Our final stop is a drive south from Berlin to Dresden where another company, Global Foundries, is playing a big part in the new chip drive. Executive Jens Drews shows us the company’s expansive Saxony factory — Europe’s biggest.
It includes clean room floor space of more than 560,000 square feet. Here, they make chips for electronics like the Amazon Echo, Apple watches, and smartphones.
During Covid, Global Foundries ramped up rather than shut down, and announced expansion of its Saxony site and U.S. operations.
Sharyl: In the United States there’s talk about over-reliance on Asian producers when it comes to computer chips.
Jens Drews: Well, it’s the case worldwide. And so, in Europe and in the U.S., discussion began: “What happens if we are vulnerable because the supply chains no longer work?” And I think the chip shortage was not politically inspired. It just happened because demand and supply were out of whack.
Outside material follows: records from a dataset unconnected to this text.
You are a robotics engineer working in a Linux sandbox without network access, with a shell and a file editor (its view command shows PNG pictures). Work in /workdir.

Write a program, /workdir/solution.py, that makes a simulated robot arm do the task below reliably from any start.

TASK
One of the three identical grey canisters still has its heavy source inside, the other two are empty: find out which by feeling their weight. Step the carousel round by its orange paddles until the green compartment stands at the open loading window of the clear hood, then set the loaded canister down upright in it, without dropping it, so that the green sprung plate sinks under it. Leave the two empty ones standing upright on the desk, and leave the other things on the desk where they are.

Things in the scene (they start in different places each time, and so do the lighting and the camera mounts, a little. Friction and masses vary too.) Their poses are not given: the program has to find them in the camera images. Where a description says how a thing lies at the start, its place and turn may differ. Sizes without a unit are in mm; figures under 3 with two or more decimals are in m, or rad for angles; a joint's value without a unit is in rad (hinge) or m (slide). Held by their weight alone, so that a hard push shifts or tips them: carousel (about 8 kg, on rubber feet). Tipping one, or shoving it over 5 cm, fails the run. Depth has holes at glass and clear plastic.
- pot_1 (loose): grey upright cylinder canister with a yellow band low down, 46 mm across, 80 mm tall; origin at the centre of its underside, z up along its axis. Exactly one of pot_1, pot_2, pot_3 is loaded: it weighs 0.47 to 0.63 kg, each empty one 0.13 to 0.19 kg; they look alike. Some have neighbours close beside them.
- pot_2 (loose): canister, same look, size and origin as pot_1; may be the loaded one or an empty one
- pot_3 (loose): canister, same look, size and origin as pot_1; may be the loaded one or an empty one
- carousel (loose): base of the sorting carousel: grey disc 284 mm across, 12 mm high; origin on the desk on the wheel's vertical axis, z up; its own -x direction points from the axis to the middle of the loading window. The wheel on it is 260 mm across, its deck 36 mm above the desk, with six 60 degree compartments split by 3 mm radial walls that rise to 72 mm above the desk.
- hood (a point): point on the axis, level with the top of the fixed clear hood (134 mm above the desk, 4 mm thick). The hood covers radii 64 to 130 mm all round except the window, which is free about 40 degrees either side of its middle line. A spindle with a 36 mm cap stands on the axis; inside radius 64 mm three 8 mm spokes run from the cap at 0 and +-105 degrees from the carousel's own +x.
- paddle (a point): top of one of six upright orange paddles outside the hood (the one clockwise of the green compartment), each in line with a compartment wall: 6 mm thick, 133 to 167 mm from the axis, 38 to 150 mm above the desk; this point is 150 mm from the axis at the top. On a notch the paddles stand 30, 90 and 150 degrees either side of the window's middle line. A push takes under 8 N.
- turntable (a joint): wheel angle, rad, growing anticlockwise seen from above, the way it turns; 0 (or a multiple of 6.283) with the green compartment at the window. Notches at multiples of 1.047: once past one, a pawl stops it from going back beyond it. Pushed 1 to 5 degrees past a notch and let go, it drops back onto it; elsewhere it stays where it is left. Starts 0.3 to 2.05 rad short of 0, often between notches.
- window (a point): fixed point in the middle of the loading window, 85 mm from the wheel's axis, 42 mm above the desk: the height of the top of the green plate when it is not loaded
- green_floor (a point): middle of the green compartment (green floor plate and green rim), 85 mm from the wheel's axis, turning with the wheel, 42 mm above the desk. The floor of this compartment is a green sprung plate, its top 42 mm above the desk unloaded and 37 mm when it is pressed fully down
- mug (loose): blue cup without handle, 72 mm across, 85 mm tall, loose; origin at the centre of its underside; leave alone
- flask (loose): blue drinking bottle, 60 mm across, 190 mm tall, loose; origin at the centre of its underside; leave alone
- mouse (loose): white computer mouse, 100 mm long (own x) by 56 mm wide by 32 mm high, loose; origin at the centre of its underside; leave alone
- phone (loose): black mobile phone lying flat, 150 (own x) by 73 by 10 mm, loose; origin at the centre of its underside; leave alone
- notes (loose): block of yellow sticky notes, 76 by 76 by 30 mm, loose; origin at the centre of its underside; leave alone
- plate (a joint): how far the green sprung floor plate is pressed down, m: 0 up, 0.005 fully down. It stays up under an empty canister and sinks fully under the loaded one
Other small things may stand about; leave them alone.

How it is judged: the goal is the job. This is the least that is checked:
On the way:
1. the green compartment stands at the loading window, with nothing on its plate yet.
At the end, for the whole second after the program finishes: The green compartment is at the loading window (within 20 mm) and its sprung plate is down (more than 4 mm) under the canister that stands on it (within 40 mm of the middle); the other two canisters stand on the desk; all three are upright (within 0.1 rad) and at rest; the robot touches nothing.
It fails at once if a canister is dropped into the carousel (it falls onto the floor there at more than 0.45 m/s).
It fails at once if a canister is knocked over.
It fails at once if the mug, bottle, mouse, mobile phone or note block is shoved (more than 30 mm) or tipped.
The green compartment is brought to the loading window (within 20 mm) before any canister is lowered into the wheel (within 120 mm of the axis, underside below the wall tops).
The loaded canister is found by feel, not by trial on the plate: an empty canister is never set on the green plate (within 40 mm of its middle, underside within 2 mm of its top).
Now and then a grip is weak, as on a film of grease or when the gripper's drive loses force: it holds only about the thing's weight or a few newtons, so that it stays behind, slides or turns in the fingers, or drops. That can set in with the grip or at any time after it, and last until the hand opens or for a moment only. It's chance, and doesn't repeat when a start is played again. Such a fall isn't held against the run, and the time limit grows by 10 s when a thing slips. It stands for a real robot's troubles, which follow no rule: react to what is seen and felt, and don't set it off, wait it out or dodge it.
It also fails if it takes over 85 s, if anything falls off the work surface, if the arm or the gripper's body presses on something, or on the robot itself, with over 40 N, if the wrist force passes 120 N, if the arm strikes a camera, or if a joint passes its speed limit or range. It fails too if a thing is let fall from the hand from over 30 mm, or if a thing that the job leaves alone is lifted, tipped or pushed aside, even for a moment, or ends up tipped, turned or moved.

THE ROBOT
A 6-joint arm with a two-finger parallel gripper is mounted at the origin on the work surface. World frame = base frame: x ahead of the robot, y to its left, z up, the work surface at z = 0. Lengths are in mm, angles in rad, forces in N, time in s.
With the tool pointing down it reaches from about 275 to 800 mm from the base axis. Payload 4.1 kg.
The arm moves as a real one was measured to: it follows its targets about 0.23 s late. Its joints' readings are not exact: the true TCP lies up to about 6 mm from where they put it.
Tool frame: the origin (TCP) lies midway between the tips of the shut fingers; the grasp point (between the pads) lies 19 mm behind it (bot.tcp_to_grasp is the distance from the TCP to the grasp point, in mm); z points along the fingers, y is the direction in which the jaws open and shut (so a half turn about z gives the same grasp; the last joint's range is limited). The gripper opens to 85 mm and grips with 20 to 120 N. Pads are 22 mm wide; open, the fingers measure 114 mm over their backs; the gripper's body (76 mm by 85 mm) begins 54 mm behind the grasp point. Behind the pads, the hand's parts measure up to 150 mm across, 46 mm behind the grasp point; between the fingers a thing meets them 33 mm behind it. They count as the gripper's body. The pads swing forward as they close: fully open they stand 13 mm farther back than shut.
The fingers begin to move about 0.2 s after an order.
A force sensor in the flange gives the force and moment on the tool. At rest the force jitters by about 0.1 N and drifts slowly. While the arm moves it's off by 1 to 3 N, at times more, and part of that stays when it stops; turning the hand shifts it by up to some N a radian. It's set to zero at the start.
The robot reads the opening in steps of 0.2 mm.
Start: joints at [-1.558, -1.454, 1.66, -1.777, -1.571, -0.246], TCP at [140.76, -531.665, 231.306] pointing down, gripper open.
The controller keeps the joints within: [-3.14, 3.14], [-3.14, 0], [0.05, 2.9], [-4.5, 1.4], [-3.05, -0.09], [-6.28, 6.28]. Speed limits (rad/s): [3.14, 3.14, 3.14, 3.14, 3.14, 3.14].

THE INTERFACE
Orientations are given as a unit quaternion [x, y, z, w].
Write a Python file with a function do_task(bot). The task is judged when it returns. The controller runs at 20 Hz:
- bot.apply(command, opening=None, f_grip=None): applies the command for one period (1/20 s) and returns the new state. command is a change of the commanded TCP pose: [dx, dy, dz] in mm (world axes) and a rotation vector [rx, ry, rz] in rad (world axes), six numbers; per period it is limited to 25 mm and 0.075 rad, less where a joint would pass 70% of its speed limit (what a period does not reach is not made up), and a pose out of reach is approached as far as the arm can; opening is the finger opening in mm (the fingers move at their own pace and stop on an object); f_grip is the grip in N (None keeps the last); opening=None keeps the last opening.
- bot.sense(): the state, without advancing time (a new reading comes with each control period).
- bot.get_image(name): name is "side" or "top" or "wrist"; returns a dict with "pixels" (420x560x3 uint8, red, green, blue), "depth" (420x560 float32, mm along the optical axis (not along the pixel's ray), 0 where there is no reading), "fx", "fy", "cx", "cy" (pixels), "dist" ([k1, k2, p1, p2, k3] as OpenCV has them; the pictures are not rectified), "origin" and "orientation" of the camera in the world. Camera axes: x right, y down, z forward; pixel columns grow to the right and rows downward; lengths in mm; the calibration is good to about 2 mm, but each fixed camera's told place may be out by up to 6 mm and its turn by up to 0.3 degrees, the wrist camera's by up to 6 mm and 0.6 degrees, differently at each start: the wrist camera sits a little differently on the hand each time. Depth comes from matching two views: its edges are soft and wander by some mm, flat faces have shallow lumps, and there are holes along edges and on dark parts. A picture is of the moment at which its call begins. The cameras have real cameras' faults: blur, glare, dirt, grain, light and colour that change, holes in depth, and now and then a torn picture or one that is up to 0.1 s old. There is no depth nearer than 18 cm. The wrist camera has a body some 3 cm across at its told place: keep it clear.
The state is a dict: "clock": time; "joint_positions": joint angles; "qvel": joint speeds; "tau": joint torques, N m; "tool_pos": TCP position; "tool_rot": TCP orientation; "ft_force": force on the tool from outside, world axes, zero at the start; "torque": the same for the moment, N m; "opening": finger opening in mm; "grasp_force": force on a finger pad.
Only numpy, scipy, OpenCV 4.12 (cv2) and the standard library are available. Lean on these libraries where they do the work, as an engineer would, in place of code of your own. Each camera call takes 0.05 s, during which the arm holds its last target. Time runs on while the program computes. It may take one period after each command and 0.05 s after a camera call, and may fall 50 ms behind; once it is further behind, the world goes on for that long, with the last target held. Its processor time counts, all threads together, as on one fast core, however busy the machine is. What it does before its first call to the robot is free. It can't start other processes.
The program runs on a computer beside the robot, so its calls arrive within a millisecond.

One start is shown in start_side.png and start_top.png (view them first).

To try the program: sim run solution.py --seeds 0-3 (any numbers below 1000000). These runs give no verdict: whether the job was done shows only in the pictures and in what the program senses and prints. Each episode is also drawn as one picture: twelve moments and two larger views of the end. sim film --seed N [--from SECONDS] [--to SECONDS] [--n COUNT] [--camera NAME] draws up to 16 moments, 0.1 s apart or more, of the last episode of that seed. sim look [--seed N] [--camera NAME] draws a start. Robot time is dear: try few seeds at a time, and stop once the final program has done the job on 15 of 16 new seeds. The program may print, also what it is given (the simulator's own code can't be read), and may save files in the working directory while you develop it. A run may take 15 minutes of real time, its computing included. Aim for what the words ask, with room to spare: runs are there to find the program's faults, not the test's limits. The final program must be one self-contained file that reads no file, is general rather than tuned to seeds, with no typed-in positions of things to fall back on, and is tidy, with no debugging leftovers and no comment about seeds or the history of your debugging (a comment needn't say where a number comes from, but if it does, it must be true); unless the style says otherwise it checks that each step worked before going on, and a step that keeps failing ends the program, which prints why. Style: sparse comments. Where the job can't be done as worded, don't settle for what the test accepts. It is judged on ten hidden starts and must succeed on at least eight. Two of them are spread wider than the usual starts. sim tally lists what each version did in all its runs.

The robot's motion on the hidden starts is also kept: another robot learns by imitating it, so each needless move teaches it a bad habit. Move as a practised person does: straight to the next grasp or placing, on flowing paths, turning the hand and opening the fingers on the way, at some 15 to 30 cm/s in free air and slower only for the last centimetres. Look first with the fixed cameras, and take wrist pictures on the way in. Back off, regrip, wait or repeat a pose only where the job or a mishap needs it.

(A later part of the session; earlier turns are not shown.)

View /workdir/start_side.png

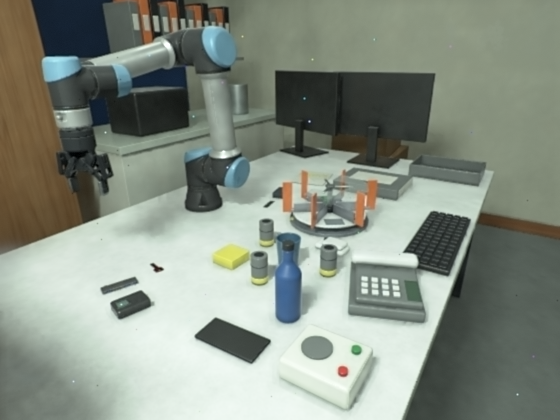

But now the realization is that we should not be completely dependent on two or three countries in pretty volatile region.
Whether it’s here in Saxony or in the U.S., more companies and governments than ever are turning up the dial on production. In the end, even with the new infusion of billions of dollars— it will take years to shift the global chipmaking balance. But supporters say at least the switch has been flipped on.
Sharyl: Do you think this whole landscape is changing now in a way we haven’t seen in many years?
Drews: It’s on the way to correct basically neglect of this industry for many decades in the U.S. and in Europe. And there’s now a new sense of realism, a new sense of urgency. The whole healthcare relies on electronics. Car safety has made tremendous progress with the help of microchips. Our ability to communicate virtually for free, to send pictures, send messages, to stay connected with people around the globe — that is all due to microelectronics. And we haven’t seen the end yet.
Sharyl (on-camera): By the way, Silicon Valley and Silicon Saxony are so-called because silicon is the material most commonly used in chips. It’s considered an ideal and inexpensive semiconductor of electricity.